Если мор нападет, Если смерть придет, Если тьма накроет нас – пособи, ателяс! Из рук короля Возьми силу исцелять, Жизнь вдохни, Здравие верни![2]

— Но, боюсь, это лишь вирши, перевранные памятью старух. Предоставляю вам судить о смысле сей загадки, если сумеете. Но старики до сих пор пользуют настойкой этой травы головную боль.

— Тогда, во имя короля, ступайте и отыщите этих стариков, не столь ученых, однако мудрейших, коль они держат в доме эту траву! — воскликнул Гэндальф.

И вот Арагорн склонился к Фарамиру и положил ладонь ему на лоб. И те, кто видел это, поняли: завязалась великая борьба. Ибо лицо Арагорна посерело от усталости. Время от времени он окликал Фарамира, но с каждым разом все тише и слабее, будто и сам удалялся от них и блуждал где-то далеко в темной долине, призывая того, кто потерян.

Наконец прибежал Бергиль и принес в тряпице шесть листиков. — Вот «королевский лист», господин, но, боюсь, не свежий. Его сорвали не меньше двух недель назад. Надеюсь, он сгодится, господин? — И, взглянув на Фарамира, мальчик разрыдался.

Но Арагорн улыбнулся. — Сгодится, — сказал он. — Худшее позади. Успокойся! — И, положив на ладонь два листка, подул на них, а потом размял, и странная живительная свежесть заполнила комнату, точно сам воздух ожил и зазвенел в ушах, искрясь радостью. Затем Арагорн бросил листья в принесенную чашу с дымящейся водой, и у всех тотчас посветлело на сердце, ибо донесшееся до них благоухание напомнило о росистом утре и не омраченном тенью солнце в неведомых землях, чей мимолетный отблеск – весна-красна. И Арагорн, освеженный, расправил плечи, и в глазах его заиграла улыбка. Он поднес чашу к затуманенному сном лицу Фарамира.

— Ох ты! Глазам не верю! — шепнула Иорет своей соседке. — Травка-то лучше, чем я думала. Она напомнила мне о розах, что цвели в Имлот-Мелуи, когда я была еще девчонкой, —лучшего и желать нельзя!

Неожиданно Фарамир зашевелился, открыл глаза и взглянул на склоненного к нему Арагорна. В глазах молодого человека загорелся свет разума и любви, и он негромко молвил: «Повелитель, вы звали меня. Я пришел.
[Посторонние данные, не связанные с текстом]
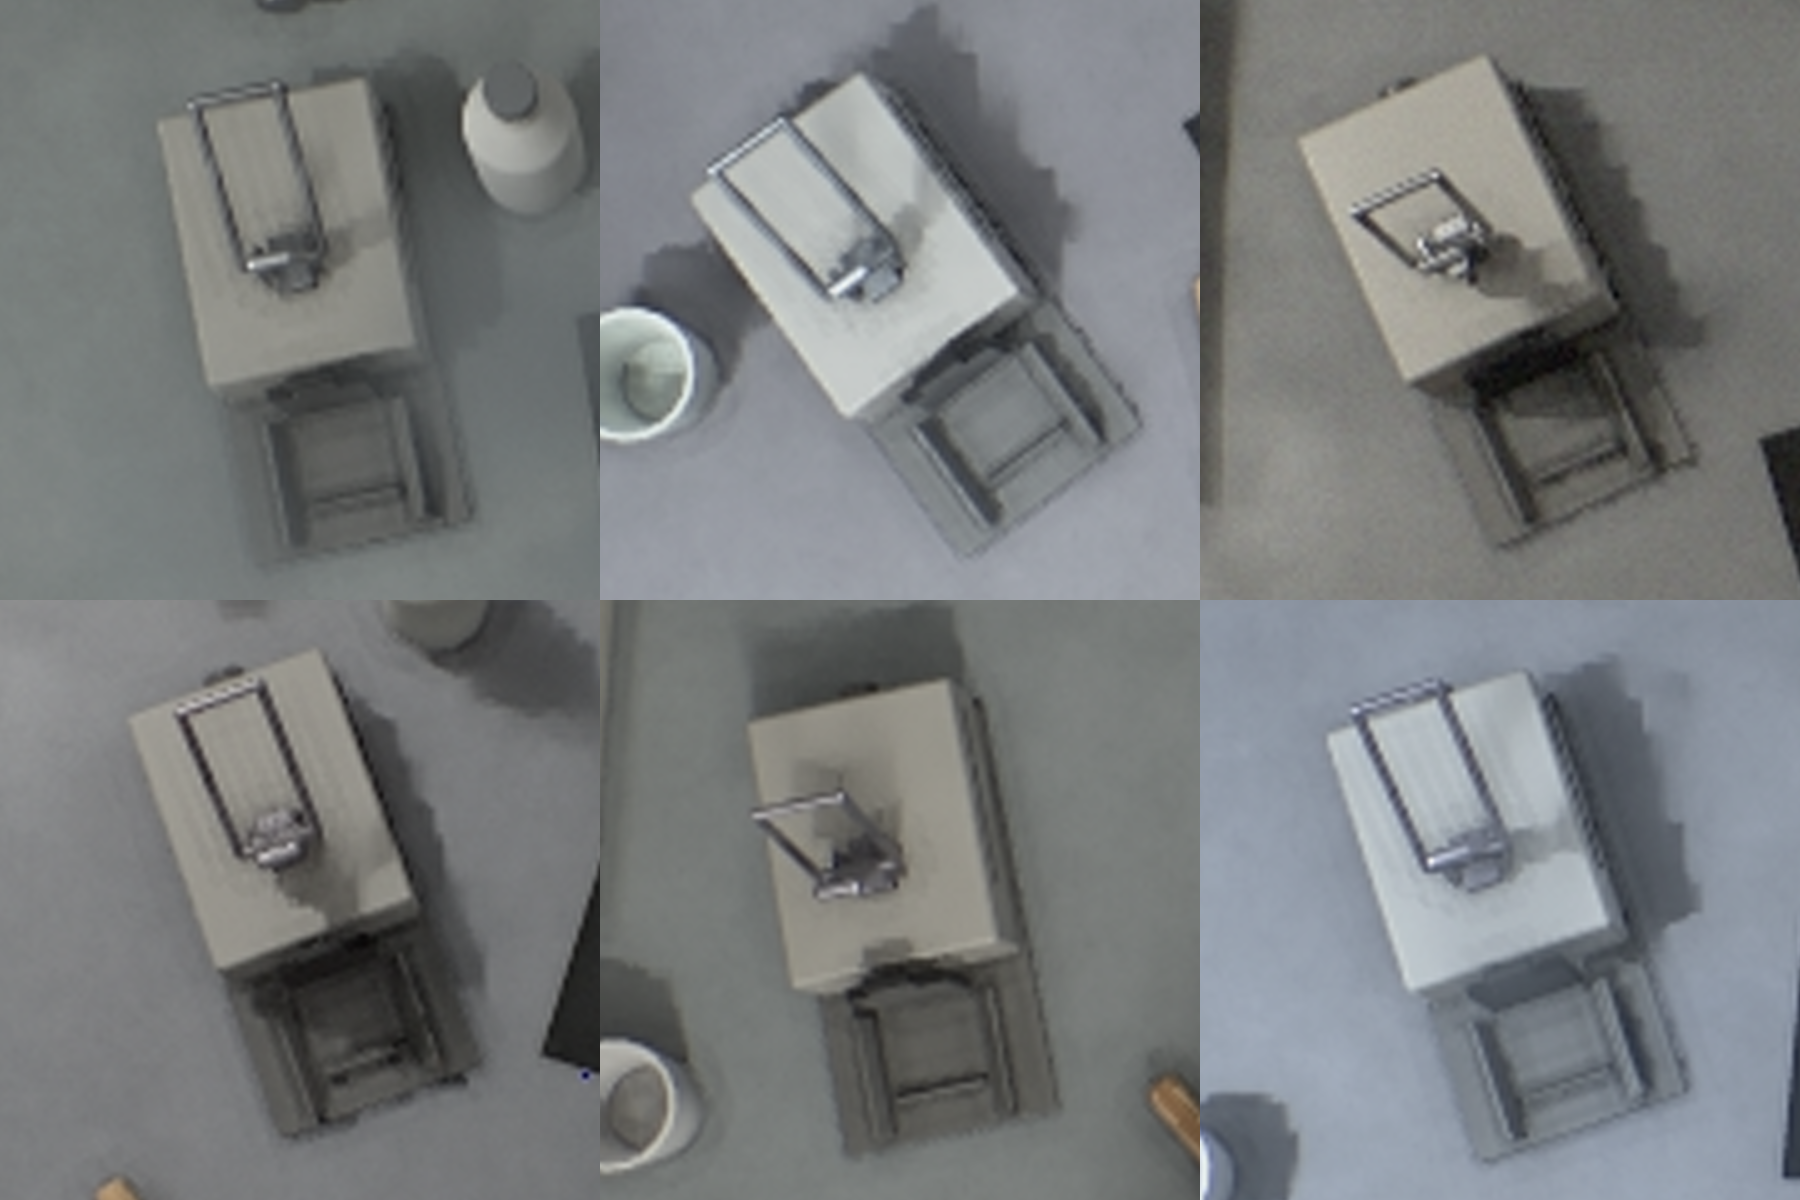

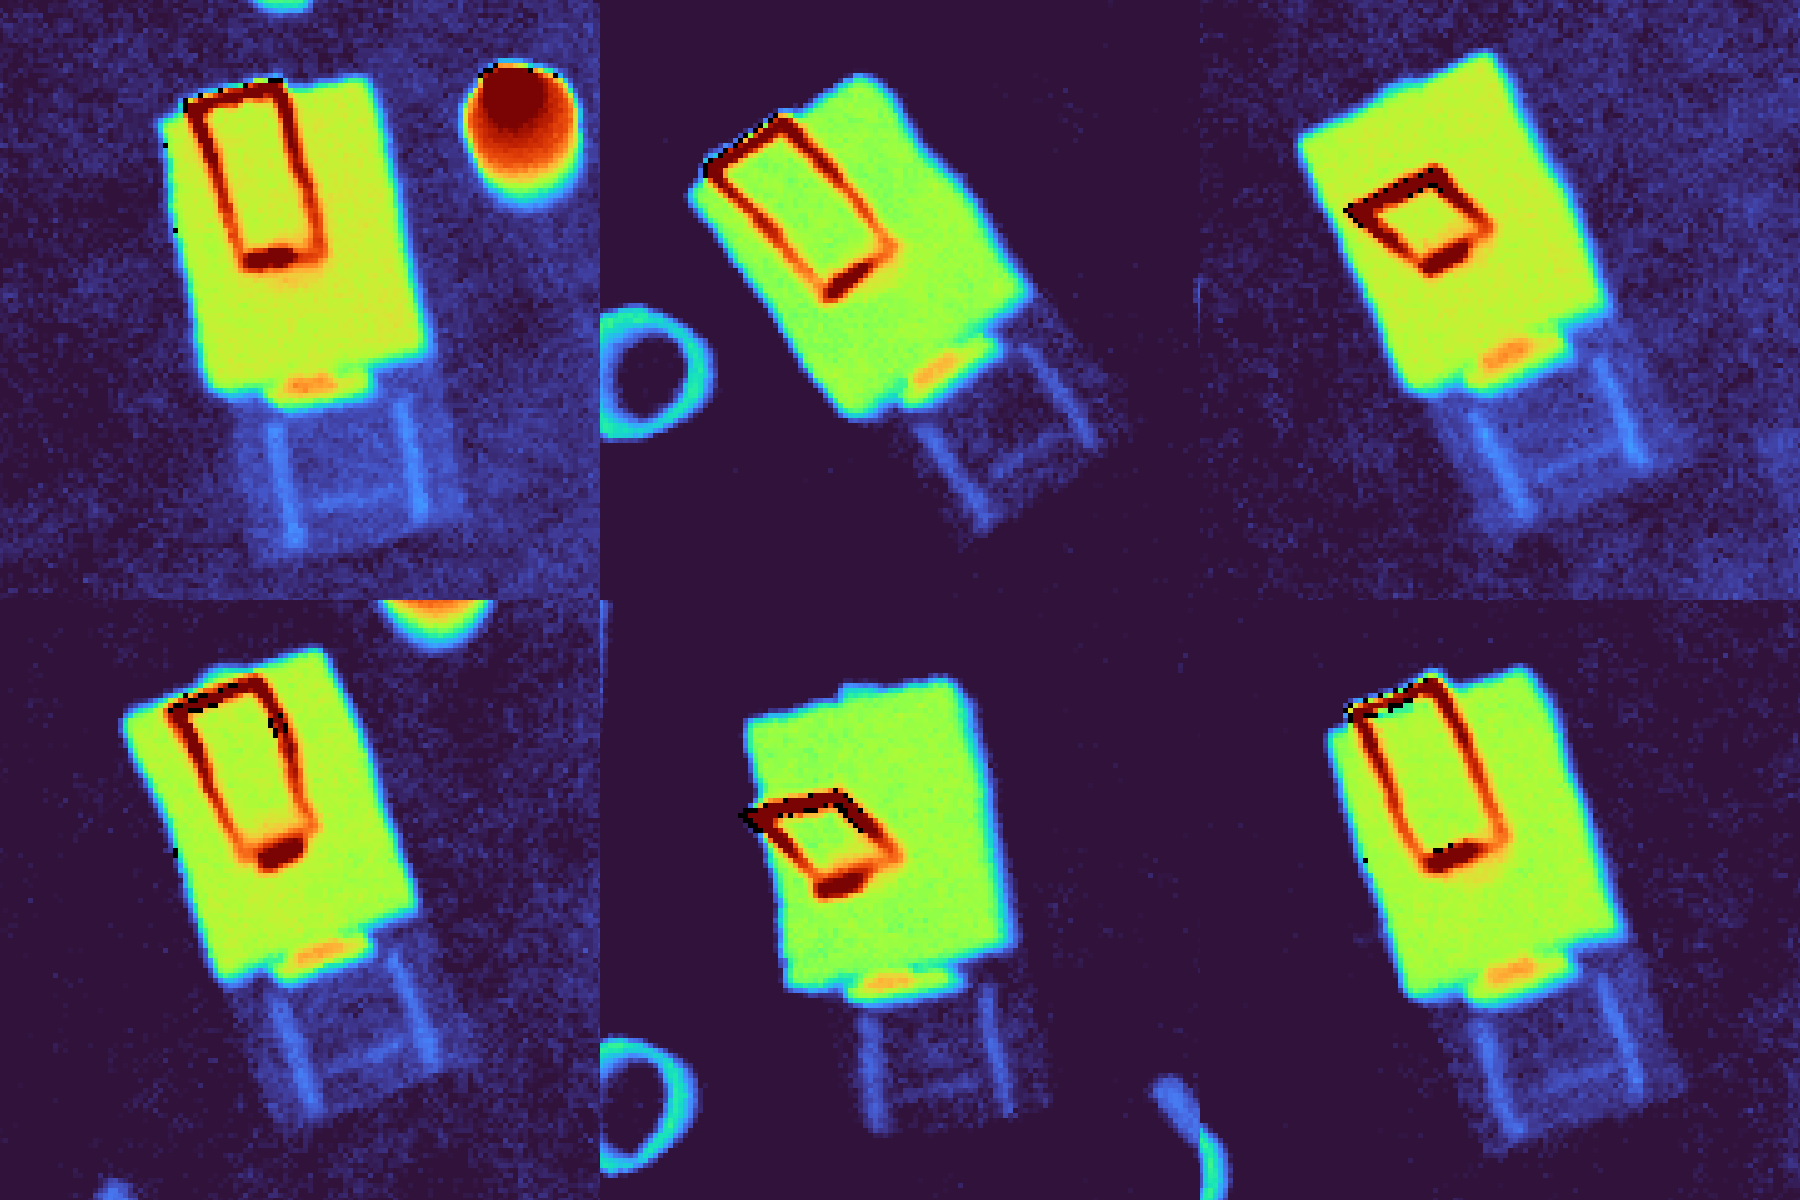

Что прикажет король?»

— Не удаляться более в Тень и проснуться, — ответил Арагорн. — Вы устали. Немного отдохните, поешьте и подготовьтесь к моему возвращению.

— Хорошо, повелитель, — сказал Фарамир. — Кто же будет лежать без дела, когда король вернулся!

— Тогда расстанемся на время, — сказал Арагорн. — Я должен идти к другим нуждающимся во мне. — И он вместе с Гэндальфом и Имрахилем вышел из комнаты. Но Берегонд и его сын остались, не в силах сдержать радости.

Шедший за Гэндальфом Пиппин, затворяя дверь, услышал восклицание Иорет:

— Король! Вы слышали? Что я говорила? «Руки короля – руки целителя», вот что я сказала!

И вскоре из Дома по всему городу распространилась весть, что вернулся король и что после войны он принес исцеление.

Но, придя к Эовин, Арагорн сказал: — Вот где самая тяжелая рана, вот куда пришелся самый страшный удар. Сломанная рука получила должное лечение и в свое время срастется, если у Эовин будут силы для жизни. У нее покалечена левая рука, та, что держит щит, но главная опасность идет от руки, державшей меч. Она кажется неживой, хоть и не сломана.